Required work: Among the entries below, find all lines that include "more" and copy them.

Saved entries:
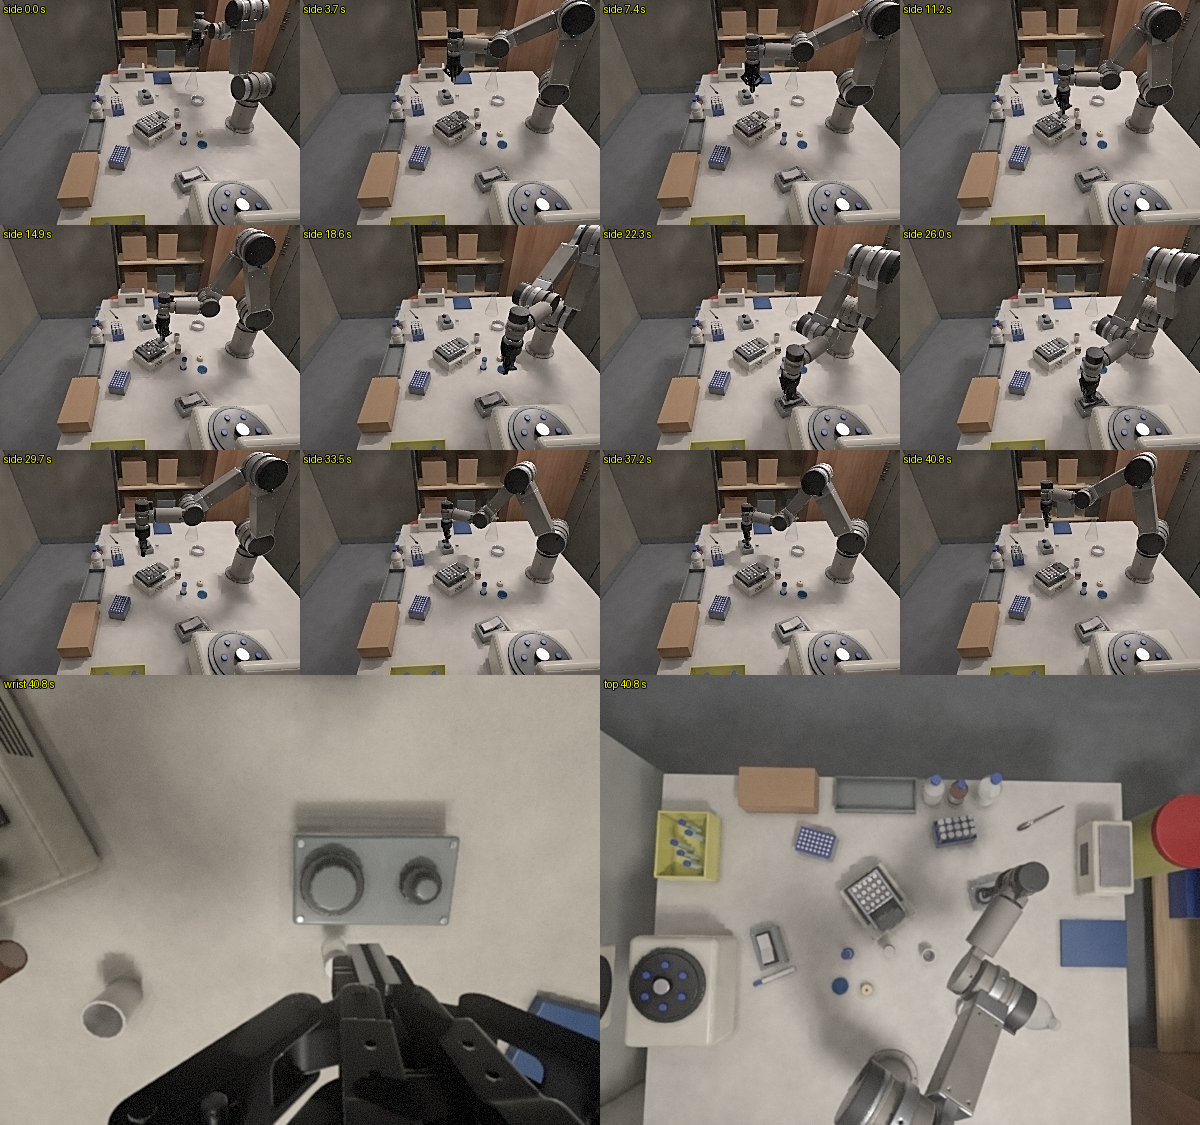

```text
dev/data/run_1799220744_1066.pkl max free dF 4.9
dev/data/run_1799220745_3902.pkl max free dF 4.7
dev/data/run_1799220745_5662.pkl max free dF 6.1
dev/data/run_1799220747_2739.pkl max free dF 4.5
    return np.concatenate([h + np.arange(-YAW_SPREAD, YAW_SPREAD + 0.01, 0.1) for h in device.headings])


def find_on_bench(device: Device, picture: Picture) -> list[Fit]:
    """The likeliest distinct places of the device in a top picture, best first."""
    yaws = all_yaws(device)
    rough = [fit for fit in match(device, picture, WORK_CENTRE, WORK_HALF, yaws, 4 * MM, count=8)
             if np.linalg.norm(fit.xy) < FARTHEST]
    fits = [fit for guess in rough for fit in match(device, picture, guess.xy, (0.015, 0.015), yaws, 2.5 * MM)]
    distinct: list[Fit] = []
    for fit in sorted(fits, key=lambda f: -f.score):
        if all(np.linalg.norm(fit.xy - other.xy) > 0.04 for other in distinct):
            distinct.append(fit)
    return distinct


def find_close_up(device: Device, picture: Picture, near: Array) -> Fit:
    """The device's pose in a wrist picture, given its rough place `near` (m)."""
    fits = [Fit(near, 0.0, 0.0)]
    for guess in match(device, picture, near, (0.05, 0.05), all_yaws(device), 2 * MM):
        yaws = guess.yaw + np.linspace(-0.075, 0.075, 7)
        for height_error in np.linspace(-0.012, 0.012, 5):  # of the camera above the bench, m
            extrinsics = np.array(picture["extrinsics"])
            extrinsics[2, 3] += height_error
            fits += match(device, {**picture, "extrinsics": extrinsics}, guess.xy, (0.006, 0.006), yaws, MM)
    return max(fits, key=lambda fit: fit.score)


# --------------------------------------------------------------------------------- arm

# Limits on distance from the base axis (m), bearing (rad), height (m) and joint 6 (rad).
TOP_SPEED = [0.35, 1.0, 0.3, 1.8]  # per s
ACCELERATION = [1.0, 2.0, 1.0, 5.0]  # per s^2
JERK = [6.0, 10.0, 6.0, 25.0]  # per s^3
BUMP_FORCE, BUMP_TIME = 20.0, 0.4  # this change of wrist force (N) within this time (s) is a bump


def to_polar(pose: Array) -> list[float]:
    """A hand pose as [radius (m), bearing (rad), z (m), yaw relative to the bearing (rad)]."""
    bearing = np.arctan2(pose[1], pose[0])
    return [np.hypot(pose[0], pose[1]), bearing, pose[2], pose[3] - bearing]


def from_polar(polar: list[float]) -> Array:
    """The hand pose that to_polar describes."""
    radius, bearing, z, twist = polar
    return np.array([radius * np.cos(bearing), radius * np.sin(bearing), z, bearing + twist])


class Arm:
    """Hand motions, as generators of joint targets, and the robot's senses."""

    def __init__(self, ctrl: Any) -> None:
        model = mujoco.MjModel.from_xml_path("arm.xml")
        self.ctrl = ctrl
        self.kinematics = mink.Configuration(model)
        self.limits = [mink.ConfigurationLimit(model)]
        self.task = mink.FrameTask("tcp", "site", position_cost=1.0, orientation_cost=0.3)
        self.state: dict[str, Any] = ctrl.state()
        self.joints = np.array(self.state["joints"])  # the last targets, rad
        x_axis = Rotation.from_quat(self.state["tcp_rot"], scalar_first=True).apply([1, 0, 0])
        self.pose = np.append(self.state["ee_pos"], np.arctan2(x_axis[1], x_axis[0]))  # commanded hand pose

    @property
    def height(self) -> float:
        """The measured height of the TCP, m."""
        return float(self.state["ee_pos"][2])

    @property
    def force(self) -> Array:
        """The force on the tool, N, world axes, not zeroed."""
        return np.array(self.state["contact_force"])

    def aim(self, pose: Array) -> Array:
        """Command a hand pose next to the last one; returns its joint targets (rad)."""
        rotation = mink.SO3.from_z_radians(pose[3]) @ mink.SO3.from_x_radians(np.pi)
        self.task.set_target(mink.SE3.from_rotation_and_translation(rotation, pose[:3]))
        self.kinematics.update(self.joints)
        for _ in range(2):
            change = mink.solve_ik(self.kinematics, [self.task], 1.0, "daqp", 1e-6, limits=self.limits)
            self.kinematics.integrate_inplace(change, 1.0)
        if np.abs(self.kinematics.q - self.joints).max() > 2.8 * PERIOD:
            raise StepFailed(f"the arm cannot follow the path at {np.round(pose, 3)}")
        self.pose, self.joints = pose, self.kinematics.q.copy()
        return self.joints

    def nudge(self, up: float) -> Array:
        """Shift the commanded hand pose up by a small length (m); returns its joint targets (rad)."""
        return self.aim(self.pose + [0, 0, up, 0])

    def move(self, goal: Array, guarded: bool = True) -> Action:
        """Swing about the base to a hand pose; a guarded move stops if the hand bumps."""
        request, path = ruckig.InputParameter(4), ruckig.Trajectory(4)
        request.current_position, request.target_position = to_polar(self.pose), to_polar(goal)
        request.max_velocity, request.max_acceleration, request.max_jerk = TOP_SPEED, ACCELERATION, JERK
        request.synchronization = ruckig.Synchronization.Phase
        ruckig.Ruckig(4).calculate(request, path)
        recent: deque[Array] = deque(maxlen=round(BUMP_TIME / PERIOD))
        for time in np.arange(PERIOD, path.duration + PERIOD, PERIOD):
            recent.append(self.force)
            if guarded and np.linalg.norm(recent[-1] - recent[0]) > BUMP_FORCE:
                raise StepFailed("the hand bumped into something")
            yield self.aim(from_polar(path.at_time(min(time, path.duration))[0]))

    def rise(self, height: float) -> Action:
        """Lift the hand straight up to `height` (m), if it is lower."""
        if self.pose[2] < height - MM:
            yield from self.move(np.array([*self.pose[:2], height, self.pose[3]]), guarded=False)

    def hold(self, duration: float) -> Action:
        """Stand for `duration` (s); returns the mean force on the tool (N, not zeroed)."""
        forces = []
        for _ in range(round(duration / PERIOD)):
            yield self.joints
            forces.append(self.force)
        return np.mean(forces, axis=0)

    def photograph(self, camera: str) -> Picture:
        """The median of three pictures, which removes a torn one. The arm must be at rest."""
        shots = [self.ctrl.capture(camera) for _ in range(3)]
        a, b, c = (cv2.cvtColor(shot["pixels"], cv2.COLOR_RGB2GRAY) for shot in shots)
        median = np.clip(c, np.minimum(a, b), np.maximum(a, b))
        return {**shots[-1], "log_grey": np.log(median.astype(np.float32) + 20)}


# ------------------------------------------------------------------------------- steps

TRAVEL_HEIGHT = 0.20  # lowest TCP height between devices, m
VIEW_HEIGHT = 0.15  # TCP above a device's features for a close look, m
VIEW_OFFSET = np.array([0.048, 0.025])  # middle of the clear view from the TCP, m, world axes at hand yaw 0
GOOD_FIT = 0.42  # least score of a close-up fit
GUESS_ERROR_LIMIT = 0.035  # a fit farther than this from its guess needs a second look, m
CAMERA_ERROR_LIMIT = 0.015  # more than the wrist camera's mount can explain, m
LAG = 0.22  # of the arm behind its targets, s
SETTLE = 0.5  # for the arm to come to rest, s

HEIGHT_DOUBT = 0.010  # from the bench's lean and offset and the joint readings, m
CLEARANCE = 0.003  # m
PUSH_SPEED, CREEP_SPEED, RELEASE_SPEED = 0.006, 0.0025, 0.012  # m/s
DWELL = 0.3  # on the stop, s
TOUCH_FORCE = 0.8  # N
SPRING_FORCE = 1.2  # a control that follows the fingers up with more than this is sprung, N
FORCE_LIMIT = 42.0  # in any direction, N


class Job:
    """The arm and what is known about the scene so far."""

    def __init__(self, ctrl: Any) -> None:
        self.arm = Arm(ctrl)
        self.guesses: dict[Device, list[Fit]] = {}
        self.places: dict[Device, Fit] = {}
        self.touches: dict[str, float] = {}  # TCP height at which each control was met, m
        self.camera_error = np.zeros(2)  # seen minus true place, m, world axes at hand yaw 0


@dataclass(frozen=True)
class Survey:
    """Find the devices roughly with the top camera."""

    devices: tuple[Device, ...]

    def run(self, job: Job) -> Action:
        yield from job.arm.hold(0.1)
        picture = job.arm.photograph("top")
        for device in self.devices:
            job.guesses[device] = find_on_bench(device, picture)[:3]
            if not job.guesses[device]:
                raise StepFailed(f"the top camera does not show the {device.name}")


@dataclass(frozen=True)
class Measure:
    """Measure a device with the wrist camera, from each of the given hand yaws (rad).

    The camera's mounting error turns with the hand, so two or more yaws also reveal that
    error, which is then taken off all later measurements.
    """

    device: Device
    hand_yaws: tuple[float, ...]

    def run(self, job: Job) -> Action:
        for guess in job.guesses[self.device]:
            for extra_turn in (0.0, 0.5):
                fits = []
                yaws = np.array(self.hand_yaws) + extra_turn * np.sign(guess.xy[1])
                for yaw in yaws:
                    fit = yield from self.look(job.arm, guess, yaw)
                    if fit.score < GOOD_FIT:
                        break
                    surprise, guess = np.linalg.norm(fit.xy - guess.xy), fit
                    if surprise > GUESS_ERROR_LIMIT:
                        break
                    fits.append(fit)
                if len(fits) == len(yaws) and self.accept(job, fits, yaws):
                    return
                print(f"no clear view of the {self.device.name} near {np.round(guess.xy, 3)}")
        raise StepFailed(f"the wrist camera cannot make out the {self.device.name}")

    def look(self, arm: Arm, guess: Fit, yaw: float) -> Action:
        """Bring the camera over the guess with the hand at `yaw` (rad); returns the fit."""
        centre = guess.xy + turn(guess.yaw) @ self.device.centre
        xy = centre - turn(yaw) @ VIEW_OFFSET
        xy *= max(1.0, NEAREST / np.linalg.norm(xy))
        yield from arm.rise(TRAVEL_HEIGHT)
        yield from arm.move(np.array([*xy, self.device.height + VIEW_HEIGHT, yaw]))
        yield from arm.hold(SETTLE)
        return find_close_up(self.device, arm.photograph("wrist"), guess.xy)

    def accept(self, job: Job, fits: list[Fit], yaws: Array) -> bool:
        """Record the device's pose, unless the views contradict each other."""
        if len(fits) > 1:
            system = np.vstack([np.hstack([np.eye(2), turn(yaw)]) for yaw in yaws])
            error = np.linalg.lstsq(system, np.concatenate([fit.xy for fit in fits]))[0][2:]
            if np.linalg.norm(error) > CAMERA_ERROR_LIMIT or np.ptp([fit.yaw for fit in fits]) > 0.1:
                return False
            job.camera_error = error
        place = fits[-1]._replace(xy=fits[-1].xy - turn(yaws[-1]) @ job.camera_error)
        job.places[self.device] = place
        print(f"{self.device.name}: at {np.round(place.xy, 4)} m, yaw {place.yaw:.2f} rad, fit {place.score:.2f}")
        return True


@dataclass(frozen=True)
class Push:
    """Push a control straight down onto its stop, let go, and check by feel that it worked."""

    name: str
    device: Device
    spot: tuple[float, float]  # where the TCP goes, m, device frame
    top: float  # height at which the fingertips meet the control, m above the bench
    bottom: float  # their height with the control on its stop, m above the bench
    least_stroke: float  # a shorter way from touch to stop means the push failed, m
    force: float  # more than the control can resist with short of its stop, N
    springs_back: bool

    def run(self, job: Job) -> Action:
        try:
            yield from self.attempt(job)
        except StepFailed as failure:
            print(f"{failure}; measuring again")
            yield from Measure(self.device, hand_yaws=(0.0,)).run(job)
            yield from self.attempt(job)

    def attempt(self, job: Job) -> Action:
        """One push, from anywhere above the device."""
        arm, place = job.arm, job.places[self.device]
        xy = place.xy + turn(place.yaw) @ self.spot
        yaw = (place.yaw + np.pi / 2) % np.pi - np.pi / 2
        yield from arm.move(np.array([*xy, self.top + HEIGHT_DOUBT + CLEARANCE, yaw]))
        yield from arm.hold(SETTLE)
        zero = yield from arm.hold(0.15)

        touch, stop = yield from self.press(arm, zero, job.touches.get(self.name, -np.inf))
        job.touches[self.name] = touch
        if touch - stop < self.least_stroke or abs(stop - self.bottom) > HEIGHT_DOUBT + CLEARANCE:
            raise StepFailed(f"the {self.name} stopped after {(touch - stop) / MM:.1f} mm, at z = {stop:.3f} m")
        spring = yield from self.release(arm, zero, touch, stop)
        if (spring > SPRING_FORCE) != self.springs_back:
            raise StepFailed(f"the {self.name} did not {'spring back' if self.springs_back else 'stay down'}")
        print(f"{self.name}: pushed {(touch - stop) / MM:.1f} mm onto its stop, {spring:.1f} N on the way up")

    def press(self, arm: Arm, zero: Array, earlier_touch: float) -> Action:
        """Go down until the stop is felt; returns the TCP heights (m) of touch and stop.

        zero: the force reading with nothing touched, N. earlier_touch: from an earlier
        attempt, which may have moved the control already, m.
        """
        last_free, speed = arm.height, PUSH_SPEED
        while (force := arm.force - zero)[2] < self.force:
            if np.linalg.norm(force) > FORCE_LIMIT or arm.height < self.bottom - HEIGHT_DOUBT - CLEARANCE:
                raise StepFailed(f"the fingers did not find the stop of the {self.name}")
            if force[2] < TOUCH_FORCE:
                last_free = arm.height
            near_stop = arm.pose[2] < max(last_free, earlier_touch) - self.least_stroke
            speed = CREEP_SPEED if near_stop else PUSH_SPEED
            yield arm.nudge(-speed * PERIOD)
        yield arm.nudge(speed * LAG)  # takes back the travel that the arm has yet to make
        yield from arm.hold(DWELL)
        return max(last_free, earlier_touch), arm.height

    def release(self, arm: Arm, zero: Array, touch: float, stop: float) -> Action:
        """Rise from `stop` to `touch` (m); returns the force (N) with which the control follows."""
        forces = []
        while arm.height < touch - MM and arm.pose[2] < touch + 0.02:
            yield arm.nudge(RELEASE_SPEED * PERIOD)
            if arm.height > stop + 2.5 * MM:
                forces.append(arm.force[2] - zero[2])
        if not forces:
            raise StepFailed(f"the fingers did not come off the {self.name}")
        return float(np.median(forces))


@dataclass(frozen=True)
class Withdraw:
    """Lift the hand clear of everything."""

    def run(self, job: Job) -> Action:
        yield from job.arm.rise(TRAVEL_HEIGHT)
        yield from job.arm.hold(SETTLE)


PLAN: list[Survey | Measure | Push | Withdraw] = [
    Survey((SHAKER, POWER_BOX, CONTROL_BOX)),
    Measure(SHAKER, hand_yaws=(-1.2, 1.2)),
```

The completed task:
CAMERA_ERROR_LIMIT = 0.015  # more than the wrist camera's mount can explain, m
SPRING_FORCE = 1.2  # a control that follows the fingers up with more than this is sprung, N
    The camera's mounting error turns with the hand, so two or more yaws also reveal that
    force: float  # more than the control can resist with short of its stop, N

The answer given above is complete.